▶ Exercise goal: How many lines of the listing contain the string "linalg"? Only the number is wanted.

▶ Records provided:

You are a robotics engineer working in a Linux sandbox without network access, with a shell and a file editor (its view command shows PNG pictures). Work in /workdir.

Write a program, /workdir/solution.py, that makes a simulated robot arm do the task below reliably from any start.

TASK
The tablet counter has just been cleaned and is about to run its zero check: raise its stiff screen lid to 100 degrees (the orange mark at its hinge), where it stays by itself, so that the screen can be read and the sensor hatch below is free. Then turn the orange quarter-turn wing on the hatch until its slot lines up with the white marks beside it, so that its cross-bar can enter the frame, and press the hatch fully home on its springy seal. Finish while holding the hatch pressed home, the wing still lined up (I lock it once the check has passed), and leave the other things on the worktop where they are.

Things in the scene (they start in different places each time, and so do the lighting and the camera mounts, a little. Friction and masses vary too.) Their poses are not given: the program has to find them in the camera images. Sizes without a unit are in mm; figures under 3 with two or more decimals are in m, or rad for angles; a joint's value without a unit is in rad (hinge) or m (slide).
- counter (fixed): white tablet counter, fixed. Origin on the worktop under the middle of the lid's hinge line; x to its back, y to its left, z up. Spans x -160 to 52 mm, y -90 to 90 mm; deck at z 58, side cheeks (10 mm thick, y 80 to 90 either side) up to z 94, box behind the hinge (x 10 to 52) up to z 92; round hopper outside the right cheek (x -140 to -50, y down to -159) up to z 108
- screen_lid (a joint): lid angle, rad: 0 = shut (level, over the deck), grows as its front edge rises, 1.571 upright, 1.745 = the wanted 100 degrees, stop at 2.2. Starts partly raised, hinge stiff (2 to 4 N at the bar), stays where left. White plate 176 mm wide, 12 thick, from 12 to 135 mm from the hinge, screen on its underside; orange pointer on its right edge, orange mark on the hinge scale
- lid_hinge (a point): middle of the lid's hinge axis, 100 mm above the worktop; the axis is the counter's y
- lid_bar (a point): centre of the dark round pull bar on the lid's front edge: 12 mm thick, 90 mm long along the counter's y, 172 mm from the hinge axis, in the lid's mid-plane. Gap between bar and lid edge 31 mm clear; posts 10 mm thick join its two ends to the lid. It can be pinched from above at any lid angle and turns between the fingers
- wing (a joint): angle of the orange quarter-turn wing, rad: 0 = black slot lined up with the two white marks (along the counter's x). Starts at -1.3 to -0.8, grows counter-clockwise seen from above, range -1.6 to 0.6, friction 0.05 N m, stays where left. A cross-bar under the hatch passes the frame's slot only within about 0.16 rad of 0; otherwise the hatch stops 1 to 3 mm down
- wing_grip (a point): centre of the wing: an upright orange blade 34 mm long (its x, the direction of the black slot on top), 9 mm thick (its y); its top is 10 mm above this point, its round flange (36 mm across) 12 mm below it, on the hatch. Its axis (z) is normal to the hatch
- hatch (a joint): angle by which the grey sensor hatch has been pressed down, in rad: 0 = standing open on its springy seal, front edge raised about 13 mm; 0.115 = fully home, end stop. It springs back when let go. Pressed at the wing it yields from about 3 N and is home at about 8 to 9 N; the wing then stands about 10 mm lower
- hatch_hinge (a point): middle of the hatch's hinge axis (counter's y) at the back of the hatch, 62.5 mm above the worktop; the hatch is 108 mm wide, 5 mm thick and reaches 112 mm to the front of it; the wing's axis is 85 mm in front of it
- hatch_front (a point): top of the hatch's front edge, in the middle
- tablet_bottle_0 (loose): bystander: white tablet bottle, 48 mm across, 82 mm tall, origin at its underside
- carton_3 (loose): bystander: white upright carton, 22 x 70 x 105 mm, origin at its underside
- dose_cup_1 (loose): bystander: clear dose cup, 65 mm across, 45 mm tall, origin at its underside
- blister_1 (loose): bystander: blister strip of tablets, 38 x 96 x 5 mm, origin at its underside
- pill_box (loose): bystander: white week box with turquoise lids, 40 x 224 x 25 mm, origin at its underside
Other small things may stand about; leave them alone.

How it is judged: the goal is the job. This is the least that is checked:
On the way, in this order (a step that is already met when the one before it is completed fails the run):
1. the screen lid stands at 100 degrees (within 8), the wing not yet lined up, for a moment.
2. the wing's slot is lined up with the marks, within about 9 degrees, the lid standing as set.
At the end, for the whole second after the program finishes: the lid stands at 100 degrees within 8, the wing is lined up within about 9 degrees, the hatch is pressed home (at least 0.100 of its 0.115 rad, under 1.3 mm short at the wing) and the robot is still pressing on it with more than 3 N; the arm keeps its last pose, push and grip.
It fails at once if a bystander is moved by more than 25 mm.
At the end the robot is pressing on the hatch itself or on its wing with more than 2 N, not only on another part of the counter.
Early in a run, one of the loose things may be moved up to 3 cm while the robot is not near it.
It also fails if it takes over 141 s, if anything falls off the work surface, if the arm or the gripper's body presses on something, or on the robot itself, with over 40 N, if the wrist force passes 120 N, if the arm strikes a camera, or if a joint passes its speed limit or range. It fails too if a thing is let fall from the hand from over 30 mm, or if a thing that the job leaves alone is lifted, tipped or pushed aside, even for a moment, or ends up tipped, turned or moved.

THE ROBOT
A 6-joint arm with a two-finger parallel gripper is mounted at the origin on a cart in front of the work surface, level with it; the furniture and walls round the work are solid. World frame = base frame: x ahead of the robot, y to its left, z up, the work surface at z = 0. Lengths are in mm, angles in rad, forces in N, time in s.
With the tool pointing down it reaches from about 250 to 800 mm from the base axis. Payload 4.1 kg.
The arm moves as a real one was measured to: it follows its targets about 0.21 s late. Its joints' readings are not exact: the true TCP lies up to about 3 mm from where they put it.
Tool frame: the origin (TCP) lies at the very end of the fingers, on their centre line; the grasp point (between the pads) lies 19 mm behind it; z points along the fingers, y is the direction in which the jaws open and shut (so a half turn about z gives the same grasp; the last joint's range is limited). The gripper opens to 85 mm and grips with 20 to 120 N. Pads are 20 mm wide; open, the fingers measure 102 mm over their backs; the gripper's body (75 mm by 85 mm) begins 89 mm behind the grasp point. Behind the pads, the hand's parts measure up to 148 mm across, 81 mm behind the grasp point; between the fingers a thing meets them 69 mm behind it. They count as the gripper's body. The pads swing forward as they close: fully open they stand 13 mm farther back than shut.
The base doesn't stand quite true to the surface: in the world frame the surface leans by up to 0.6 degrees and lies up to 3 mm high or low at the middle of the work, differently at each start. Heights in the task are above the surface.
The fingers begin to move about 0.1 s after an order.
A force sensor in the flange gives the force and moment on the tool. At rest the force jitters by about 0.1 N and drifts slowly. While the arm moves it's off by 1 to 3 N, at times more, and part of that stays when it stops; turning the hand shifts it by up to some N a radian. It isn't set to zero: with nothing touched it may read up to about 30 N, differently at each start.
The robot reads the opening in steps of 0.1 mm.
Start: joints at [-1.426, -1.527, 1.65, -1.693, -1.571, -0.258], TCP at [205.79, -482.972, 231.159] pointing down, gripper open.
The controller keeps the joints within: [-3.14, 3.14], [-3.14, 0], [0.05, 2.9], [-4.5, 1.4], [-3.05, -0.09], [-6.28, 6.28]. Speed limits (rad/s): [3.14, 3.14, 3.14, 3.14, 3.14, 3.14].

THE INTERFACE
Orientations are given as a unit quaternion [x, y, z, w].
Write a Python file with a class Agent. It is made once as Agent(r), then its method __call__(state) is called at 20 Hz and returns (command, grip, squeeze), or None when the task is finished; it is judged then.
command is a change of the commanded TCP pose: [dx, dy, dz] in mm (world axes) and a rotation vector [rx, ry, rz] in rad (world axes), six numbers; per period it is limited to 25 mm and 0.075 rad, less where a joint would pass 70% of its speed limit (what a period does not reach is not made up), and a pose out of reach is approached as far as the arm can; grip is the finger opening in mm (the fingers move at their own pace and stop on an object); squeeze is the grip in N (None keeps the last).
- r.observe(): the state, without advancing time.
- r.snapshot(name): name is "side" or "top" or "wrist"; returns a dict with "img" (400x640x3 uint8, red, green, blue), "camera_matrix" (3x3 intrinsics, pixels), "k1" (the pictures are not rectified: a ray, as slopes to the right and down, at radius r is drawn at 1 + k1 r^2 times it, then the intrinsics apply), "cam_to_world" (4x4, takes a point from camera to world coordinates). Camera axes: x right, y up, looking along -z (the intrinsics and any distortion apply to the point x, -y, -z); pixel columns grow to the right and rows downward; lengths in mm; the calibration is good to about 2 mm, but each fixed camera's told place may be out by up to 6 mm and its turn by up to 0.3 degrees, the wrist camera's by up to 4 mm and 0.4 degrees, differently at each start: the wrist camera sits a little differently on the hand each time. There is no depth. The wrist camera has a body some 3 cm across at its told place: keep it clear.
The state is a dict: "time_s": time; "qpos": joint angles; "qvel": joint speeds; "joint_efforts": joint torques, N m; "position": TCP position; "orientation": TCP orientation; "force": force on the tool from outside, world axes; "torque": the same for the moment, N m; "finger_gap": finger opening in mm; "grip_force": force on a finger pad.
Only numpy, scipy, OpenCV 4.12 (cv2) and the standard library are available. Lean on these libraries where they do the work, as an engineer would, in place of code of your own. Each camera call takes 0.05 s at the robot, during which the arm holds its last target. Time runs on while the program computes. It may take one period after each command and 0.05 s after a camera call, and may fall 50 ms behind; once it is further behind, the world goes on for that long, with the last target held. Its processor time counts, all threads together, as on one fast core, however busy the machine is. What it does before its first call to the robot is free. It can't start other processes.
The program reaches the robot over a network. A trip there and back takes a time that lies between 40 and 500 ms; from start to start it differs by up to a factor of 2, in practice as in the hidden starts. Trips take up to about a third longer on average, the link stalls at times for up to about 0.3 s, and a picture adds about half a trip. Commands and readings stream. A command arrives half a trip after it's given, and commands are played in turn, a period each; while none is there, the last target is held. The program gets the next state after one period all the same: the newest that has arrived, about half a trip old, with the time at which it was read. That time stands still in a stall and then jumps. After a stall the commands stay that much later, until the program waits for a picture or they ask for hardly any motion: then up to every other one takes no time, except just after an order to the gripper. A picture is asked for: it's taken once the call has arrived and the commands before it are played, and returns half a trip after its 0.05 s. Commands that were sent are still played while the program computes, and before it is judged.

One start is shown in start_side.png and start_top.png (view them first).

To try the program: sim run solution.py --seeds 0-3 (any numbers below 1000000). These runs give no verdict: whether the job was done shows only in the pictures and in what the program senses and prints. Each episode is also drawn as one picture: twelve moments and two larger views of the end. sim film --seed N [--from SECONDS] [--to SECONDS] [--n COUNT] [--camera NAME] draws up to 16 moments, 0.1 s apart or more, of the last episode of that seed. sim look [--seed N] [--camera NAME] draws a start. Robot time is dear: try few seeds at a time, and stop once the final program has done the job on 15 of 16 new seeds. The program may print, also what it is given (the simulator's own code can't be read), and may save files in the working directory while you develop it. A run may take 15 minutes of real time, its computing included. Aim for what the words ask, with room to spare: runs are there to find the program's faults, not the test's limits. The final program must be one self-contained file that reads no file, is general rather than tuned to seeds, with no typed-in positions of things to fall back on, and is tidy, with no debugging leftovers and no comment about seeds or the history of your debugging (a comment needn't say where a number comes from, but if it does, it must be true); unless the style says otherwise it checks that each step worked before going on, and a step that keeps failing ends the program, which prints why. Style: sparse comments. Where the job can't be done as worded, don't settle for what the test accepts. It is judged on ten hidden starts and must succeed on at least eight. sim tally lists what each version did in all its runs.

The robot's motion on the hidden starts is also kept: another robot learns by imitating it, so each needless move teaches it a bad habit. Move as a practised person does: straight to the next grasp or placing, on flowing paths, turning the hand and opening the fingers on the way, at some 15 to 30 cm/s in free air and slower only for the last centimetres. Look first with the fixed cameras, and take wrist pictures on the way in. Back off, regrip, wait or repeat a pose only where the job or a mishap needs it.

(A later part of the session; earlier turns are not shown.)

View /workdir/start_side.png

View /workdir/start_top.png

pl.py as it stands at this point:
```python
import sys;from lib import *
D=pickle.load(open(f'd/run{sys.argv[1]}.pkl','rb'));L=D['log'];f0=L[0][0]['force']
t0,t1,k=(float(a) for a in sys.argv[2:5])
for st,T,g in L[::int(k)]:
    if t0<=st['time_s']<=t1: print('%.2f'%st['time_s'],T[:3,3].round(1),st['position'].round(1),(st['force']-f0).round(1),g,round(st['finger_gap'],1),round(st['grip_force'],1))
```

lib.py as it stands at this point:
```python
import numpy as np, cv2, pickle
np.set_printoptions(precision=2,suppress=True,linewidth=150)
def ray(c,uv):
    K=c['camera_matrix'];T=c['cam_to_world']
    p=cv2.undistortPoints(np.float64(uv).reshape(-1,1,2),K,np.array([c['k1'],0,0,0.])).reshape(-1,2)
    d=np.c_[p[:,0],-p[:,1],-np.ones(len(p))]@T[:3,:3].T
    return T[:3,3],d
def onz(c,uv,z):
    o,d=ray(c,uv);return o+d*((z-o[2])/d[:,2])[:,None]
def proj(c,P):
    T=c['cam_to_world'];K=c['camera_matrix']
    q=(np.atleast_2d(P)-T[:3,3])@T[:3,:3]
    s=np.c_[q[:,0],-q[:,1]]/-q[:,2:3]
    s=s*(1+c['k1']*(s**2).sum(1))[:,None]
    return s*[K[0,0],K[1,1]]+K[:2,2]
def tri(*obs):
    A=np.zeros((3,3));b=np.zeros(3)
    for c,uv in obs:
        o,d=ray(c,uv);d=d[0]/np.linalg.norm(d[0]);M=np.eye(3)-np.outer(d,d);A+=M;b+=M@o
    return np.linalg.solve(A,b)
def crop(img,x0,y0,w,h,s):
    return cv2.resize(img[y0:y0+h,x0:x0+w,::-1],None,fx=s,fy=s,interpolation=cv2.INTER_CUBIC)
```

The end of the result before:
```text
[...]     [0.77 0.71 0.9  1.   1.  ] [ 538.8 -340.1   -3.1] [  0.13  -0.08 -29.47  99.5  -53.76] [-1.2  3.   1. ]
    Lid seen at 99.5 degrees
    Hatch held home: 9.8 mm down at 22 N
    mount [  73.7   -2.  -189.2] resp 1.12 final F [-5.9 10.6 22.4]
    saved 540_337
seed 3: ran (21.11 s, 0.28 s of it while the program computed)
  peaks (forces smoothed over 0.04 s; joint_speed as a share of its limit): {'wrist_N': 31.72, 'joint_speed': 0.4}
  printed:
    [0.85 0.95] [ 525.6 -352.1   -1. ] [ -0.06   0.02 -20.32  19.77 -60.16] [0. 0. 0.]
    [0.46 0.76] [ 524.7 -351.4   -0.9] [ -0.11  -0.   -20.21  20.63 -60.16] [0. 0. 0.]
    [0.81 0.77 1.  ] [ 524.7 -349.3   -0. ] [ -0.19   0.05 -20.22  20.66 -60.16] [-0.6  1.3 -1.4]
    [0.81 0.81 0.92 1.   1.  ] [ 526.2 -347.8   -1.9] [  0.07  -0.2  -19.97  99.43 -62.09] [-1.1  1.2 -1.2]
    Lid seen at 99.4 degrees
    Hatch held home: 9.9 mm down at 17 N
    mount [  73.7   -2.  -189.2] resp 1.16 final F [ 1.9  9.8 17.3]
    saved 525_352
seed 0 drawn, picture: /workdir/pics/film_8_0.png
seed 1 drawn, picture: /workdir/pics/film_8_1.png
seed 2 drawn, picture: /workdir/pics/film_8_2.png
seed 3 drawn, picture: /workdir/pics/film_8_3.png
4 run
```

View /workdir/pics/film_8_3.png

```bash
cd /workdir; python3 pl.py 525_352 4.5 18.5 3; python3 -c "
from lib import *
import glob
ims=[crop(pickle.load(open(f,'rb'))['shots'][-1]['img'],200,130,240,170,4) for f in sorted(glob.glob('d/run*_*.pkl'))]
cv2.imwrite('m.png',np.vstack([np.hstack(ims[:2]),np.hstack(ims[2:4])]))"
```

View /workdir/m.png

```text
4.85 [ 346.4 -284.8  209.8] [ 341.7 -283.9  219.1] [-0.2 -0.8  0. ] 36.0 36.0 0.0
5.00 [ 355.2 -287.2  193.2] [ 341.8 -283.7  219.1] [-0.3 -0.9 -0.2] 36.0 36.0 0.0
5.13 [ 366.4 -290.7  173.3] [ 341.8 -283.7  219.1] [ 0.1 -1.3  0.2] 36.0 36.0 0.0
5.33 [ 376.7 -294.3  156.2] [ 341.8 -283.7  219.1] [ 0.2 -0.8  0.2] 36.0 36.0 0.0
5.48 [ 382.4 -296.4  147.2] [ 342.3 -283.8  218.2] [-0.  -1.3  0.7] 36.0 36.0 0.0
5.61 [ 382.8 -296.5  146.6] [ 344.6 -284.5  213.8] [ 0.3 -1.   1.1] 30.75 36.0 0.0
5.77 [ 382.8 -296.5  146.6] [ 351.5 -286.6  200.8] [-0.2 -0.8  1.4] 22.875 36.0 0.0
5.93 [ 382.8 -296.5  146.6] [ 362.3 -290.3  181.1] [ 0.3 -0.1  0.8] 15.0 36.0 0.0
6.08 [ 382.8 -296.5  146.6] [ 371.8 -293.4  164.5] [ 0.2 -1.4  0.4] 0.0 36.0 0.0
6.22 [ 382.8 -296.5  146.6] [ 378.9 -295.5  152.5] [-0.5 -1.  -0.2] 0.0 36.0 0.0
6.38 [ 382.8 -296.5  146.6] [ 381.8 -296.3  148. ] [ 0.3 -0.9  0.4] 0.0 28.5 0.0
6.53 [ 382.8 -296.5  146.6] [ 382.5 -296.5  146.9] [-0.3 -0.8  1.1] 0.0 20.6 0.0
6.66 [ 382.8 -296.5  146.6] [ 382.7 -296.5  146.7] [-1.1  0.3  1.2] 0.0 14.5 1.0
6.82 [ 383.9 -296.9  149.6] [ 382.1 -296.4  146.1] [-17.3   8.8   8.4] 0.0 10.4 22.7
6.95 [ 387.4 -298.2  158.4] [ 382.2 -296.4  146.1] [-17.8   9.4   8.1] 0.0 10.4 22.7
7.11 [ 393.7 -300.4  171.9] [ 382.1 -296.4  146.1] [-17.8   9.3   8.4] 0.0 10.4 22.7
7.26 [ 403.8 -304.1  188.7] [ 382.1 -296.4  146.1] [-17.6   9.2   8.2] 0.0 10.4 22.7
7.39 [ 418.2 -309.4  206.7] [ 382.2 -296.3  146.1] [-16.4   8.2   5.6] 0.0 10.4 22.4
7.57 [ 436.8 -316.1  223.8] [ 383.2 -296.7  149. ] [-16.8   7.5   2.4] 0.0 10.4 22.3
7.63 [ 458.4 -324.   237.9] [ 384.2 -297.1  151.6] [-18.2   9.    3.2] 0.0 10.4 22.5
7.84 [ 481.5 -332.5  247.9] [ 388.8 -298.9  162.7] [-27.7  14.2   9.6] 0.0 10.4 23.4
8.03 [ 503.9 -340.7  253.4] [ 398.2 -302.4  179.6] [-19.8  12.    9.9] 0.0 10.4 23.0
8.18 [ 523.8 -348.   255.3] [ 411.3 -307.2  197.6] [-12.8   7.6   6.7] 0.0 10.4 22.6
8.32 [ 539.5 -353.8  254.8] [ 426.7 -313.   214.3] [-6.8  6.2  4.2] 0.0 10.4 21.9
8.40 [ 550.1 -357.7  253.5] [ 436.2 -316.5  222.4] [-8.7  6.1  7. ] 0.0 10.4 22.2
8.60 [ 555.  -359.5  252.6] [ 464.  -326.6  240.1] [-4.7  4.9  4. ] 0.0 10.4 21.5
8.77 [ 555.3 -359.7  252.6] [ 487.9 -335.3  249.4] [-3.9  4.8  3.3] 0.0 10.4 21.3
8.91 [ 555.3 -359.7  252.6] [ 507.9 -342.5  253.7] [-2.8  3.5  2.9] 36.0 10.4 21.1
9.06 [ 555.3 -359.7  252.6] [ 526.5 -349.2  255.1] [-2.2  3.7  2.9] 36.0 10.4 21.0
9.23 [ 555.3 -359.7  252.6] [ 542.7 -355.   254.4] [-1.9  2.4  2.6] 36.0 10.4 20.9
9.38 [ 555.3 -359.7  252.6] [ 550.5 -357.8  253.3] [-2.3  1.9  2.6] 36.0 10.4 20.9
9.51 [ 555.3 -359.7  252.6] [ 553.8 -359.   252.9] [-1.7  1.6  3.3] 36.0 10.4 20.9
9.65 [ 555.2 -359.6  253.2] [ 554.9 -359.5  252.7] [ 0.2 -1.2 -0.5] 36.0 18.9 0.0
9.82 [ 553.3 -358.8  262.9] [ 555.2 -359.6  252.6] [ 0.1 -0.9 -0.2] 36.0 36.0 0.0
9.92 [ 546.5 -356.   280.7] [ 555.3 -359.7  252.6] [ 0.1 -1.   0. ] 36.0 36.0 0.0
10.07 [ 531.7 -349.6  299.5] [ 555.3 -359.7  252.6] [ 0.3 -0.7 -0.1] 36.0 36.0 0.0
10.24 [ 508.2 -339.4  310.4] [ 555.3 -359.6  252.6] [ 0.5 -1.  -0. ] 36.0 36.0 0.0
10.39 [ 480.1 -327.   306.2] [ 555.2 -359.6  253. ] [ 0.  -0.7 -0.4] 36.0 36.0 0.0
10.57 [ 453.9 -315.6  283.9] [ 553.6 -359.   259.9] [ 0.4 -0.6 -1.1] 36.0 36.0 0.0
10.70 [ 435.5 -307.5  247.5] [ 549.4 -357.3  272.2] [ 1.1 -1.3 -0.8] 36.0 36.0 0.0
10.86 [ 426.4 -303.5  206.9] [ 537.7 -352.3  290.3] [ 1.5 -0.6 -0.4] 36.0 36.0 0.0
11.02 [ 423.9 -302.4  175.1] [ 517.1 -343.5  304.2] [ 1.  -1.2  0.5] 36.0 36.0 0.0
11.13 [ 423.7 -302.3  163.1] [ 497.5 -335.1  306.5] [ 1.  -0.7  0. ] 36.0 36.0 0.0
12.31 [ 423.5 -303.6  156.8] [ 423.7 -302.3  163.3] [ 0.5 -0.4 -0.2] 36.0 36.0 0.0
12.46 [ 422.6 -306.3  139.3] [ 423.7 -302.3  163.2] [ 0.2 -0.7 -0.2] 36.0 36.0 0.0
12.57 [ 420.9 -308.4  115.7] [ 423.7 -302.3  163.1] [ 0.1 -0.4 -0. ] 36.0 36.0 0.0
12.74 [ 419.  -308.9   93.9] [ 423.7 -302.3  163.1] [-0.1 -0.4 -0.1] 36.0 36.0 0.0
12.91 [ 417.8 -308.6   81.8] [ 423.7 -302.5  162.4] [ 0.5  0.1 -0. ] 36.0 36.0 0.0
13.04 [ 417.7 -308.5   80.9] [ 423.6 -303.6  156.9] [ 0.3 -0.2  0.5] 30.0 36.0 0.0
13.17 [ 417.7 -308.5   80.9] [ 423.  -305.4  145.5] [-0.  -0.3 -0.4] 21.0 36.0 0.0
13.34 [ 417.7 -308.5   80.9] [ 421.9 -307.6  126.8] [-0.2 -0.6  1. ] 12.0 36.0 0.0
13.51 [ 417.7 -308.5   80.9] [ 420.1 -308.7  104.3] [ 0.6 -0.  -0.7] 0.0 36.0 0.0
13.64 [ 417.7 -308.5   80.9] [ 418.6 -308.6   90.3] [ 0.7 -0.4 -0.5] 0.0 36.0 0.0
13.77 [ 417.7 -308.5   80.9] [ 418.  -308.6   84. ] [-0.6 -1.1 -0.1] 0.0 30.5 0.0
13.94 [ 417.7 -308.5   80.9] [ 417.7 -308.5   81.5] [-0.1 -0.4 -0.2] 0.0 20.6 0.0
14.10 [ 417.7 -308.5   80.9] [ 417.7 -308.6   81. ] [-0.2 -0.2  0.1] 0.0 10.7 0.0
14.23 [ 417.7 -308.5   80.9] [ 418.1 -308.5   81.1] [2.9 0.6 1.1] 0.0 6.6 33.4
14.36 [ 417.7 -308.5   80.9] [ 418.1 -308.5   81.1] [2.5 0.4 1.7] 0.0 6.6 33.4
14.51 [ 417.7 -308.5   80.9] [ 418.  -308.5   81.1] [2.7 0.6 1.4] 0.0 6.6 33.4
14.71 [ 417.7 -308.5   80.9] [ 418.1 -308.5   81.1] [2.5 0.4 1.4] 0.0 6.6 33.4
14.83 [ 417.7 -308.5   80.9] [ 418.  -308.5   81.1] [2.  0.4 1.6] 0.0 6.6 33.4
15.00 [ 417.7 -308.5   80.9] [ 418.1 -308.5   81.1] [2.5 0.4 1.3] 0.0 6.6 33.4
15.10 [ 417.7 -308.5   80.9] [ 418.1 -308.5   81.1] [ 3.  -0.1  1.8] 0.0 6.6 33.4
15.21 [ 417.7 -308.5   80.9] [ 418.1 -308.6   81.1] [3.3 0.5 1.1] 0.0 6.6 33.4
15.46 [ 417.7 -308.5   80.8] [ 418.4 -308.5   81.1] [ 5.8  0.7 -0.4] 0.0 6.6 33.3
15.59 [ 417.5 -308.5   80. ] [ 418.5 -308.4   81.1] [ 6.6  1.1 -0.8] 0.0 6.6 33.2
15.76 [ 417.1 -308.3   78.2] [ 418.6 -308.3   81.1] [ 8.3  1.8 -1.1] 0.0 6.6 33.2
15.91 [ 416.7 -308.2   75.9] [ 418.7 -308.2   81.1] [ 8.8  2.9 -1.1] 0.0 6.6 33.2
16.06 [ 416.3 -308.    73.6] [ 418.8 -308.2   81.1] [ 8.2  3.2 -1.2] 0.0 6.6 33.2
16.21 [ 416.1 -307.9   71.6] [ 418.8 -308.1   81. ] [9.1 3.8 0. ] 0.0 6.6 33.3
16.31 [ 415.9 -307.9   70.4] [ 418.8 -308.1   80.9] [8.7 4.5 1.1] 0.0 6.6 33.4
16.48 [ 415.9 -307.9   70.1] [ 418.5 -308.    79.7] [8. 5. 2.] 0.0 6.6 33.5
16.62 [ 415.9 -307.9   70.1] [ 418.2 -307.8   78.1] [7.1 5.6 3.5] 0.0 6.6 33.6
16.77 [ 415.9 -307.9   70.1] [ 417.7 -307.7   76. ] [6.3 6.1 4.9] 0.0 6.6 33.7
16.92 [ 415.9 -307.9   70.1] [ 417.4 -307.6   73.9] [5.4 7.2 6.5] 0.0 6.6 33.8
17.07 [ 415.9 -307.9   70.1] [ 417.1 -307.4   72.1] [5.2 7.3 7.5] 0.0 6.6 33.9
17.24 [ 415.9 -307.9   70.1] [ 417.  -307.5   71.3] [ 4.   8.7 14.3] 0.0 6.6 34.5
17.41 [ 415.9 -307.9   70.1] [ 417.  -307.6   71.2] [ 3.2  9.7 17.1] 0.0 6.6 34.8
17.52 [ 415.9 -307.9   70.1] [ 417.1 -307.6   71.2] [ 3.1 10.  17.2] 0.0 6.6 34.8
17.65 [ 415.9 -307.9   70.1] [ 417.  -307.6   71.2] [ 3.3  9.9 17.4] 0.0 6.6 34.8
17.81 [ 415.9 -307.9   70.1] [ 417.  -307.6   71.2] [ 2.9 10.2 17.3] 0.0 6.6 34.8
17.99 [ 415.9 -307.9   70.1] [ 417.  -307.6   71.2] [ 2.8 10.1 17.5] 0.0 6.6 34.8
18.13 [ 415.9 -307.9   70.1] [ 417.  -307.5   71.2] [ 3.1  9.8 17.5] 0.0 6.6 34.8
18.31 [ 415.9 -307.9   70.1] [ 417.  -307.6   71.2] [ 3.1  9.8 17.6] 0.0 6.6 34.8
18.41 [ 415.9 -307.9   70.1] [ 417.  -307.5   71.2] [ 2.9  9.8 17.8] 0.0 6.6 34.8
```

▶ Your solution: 2